An assistant to CBS News anchor Dan Rather tested positive for anthrax Thursday. The employee, a young woman, contracted the skin form of the disease and becomes the fifth person to test positive for anthrax infection, CBS released.
The woman noticed what looked like a bug bite on her chin and went for testing several days ago. She was given a prescription for Cipro once the anthrax diagnosis was confirmed.
She is expected to make a full recovery.
CBS News President Andrew Heyward sent a message to CBS employees this morning, emphasizing that the disease is not contagious.

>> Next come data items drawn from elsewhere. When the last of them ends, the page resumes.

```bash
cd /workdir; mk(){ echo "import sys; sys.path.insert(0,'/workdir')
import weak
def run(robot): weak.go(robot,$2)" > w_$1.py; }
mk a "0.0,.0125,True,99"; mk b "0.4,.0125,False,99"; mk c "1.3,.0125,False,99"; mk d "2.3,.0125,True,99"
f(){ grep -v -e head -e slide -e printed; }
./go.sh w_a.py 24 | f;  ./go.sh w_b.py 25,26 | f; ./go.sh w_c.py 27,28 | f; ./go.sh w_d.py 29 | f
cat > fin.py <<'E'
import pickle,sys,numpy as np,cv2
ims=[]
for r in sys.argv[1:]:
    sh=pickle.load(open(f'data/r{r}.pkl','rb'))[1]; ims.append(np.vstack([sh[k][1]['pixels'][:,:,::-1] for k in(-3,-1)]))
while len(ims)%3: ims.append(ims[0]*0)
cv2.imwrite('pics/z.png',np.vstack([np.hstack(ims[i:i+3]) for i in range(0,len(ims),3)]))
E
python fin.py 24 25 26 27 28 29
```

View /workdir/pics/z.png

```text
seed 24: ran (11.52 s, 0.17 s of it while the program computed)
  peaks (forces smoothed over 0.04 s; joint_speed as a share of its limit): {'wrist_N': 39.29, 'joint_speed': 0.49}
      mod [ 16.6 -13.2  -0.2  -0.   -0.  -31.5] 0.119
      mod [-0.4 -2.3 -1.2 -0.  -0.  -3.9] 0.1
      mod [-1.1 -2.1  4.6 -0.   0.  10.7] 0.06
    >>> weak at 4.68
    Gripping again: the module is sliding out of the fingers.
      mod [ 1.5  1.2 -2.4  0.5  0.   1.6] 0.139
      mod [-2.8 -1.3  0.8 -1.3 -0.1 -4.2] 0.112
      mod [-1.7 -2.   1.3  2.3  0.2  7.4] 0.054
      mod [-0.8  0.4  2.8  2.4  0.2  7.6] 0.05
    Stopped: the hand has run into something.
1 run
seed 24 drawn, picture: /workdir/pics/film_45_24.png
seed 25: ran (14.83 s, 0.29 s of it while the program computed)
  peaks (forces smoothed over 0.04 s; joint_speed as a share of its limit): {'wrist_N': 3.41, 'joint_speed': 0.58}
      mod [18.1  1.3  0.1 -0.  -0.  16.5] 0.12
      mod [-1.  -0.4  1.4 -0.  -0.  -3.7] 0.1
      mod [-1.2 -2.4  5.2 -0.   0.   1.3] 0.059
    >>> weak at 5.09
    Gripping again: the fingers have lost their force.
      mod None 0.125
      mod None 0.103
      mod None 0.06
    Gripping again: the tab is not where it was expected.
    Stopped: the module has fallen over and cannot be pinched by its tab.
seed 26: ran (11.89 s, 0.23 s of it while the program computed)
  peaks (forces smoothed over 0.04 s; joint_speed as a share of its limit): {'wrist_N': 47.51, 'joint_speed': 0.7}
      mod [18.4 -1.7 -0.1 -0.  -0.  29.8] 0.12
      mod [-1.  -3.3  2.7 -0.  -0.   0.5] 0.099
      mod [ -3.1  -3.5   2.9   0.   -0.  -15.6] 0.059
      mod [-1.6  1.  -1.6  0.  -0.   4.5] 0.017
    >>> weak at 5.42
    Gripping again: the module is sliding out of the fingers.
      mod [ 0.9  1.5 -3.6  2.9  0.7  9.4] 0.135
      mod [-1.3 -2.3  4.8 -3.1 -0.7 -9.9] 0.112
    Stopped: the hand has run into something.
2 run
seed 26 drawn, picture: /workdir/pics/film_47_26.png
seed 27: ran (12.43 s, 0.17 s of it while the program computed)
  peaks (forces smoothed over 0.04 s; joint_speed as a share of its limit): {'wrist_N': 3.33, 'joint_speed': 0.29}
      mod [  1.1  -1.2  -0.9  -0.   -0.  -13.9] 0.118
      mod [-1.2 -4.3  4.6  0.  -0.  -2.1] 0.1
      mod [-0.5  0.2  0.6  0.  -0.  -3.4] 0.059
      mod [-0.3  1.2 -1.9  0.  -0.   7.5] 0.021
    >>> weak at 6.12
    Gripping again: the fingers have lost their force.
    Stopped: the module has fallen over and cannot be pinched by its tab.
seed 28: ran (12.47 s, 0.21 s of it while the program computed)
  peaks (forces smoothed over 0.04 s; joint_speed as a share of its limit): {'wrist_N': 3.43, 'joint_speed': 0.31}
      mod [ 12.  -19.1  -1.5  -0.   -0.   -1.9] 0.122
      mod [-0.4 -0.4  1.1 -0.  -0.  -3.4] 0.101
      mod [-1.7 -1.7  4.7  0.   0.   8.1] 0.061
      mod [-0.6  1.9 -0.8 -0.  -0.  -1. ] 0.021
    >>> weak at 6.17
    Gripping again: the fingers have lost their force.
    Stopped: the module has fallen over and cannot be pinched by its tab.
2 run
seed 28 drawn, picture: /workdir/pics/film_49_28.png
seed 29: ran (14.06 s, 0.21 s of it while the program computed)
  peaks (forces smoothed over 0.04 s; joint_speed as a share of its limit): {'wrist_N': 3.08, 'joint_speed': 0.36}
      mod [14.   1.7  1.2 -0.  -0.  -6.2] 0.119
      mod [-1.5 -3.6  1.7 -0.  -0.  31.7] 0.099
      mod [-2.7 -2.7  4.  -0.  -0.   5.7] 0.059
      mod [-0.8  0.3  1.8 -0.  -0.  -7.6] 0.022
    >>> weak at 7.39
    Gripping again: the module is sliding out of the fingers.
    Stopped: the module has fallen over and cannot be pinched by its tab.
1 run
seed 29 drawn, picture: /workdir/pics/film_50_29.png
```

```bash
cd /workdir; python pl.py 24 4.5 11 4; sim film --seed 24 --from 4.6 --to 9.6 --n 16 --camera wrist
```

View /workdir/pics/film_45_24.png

"We learned this morning that a CBS News employee in Dan Rather's office has tested positive for the cutaneous form of anthrax. She is being treated with antibiotics and is expected to make a full recovery; in fact, she feels fine. As you know, anthrax is not contagious, and this is the most easily curable form of the disease."
Heyward said he spoke to Mayor Rudy Giuliani, the Police Commissioner, and the New York City Health Department.
"The Health Department and other investigators will be back in the Broadcast Center this morning to interview employees who work in the same vicinity and to determine what the next steps should be.
"We have been informed by New York City Health Commissioner that it is safe to continue working while this investigation gets underway. Obviously we will take all necessary precautions to ensure your safety. I'll be back with more later this morning."
Earlier tests by the Center for Disease Control indicate no signs of anthrax spores in the building.
No infected letter has been found at CBS, and it is not clear how the woman contacted anthrax. This development, however, means that the parties responsible have targeted CBS, along with ABC and NBC.